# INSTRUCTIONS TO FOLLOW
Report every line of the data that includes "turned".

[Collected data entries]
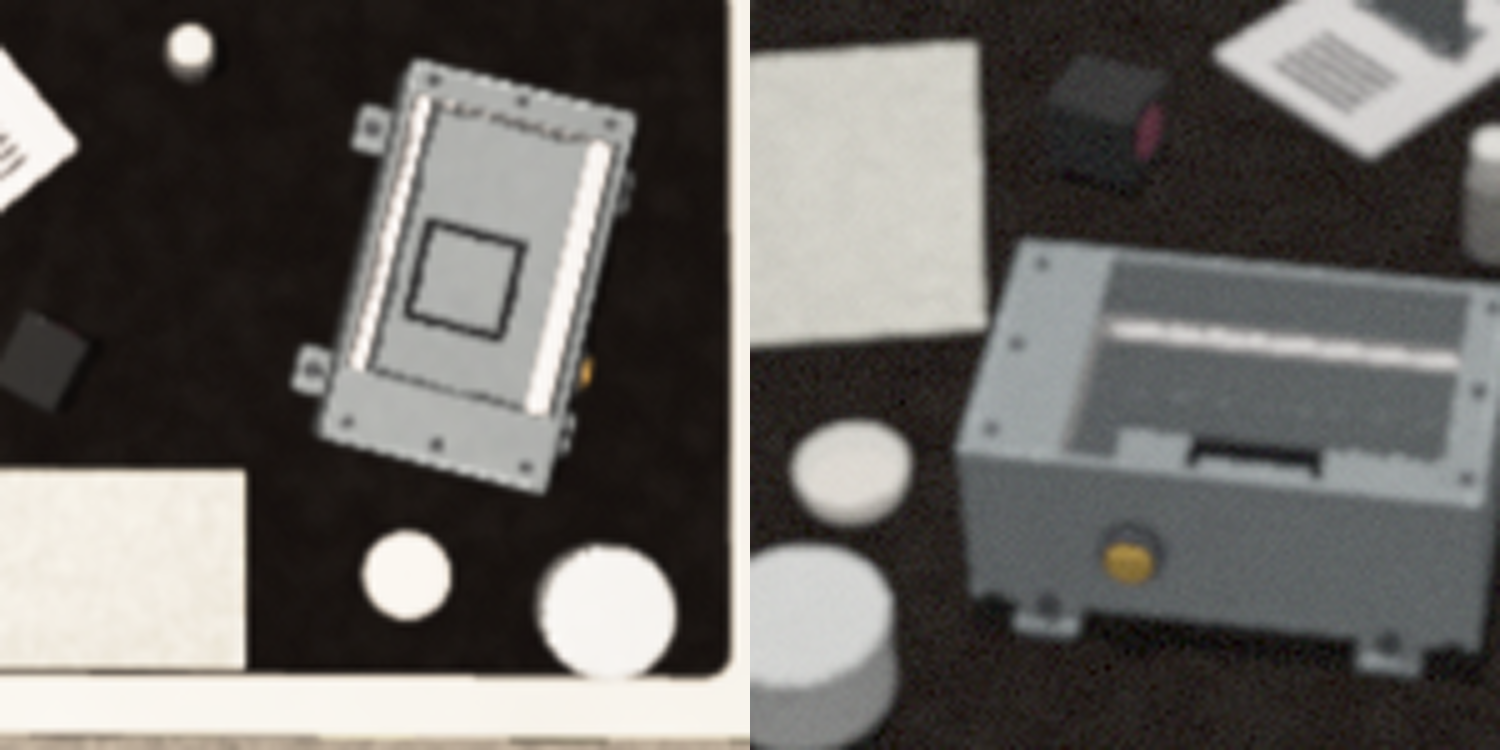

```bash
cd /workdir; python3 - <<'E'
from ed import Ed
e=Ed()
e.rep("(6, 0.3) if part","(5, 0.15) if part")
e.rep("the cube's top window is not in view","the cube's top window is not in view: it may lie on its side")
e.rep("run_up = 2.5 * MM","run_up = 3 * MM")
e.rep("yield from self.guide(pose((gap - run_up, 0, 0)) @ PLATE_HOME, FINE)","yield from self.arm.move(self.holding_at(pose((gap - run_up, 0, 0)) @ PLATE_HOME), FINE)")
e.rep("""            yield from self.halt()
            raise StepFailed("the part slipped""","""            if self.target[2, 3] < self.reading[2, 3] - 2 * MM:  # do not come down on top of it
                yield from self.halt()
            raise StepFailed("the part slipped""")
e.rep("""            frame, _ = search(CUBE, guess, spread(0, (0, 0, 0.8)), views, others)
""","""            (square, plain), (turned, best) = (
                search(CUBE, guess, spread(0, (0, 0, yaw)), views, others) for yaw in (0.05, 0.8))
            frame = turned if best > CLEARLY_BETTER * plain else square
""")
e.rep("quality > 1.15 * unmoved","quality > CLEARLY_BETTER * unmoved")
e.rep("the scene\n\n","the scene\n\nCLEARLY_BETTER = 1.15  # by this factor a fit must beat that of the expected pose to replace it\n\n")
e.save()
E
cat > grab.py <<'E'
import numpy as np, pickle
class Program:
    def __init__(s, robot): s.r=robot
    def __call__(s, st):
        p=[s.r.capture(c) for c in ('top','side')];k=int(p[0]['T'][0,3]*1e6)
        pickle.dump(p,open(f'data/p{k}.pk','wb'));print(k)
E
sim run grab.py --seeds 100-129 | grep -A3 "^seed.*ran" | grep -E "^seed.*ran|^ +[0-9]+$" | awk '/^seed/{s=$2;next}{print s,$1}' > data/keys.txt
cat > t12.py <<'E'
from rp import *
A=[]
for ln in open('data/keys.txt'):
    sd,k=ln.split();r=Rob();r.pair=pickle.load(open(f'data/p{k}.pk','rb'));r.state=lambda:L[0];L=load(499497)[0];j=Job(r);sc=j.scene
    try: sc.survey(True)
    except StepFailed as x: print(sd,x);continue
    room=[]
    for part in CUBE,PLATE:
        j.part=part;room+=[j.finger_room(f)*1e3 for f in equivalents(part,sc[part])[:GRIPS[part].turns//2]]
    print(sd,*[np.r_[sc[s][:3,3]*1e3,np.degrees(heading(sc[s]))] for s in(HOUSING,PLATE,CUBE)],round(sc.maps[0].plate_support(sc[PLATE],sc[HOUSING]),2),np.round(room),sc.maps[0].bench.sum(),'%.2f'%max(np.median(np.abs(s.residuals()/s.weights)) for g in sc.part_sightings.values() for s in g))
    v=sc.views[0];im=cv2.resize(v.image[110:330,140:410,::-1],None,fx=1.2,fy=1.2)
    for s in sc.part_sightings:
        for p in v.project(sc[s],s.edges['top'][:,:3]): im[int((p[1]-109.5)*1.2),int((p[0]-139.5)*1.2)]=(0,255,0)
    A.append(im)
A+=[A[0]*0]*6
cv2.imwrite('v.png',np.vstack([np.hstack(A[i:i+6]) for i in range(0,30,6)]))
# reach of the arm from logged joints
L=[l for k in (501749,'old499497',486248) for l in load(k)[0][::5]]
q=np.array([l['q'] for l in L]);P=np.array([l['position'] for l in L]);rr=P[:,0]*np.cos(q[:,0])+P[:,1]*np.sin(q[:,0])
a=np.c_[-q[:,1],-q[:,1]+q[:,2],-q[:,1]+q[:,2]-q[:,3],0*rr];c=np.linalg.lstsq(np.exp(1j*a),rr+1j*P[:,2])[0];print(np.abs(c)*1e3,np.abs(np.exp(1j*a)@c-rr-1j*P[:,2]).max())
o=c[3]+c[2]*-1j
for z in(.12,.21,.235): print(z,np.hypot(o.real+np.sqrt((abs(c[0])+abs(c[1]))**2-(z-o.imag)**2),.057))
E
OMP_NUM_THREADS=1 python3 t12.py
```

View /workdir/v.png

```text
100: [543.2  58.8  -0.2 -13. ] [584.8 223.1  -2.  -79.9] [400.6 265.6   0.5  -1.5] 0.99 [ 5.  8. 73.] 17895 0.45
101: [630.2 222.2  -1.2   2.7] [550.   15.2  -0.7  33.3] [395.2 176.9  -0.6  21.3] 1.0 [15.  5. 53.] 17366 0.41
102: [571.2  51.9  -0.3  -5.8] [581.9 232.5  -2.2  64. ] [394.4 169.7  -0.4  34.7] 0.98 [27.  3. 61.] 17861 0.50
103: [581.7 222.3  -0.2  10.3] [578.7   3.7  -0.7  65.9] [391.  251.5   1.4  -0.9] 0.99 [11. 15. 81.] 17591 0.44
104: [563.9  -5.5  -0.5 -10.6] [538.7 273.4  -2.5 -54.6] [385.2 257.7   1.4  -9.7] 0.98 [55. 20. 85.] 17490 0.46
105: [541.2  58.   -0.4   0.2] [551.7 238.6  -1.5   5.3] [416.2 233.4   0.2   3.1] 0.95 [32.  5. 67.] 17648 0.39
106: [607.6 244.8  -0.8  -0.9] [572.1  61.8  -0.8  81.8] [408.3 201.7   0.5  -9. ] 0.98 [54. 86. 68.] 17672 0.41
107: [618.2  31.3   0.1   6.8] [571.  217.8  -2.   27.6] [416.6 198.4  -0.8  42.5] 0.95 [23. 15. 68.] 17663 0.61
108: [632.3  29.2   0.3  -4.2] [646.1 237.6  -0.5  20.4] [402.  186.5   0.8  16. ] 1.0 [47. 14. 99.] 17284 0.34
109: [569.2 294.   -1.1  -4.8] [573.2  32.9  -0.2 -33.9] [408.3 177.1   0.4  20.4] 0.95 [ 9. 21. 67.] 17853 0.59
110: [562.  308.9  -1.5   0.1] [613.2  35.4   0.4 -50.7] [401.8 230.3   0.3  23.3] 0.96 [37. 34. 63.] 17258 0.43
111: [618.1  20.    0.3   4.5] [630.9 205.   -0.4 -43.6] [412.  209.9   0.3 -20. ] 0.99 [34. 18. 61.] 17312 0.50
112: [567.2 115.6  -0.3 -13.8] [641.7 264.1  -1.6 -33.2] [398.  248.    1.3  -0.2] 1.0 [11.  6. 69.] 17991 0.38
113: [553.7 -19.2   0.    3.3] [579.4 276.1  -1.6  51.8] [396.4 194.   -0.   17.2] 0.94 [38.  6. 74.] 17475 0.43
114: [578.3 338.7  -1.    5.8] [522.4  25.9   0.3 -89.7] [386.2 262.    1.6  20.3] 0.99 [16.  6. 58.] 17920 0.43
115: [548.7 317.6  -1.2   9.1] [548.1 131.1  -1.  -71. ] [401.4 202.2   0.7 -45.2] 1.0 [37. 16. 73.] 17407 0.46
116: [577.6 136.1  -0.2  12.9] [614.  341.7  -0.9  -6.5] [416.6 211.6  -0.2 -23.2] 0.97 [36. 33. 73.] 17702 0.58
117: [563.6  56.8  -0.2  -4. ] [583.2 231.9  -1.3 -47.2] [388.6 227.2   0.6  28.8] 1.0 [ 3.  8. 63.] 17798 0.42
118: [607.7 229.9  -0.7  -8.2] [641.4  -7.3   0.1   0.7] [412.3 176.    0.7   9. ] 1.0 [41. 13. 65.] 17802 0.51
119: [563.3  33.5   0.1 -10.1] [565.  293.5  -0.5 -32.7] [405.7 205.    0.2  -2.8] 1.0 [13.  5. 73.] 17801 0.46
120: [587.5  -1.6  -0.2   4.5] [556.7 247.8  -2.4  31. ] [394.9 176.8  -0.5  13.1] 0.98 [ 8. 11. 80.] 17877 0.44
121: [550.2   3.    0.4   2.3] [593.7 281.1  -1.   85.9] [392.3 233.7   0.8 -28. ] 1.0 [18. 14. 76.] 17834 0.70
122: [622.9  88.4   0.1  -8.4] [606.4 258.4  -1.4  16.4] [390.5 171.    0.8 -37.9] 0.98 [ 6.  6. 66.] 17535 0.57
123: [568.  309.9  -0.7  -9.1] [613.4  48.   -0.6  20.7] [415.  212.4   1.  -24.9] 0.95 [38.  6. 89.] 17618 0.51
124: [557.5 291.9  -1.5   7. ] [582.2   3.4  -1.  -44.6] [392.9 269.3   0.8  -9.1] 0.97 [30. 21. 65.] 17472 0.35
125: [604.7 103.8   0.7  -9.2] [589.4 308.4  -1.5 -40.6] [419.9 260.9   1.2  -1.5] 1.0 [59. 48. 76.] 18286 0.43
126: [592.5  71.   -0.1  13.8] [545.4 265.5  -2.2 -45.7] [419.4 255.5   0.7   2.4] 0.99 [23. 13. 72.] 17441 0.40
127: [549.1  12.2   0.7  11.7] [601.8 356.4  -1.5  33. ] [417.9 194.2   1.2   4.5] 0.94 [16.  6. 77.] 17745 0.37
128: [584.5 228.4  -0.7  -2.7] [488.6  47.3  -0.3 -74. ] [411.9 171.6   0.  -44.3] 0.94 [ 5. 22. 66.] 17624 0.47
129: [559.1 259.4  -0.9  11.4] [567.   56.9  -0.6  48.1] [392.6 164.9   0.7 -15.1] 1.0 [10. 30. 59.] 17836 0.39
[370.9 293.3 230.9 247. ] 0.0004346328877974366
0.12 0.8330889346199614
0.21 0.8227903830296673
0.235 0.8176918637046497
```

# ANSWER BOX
""","""            (square, plain), (turned, best) = (
            frame = turned if best > CLEARLY_BETTER * plain else square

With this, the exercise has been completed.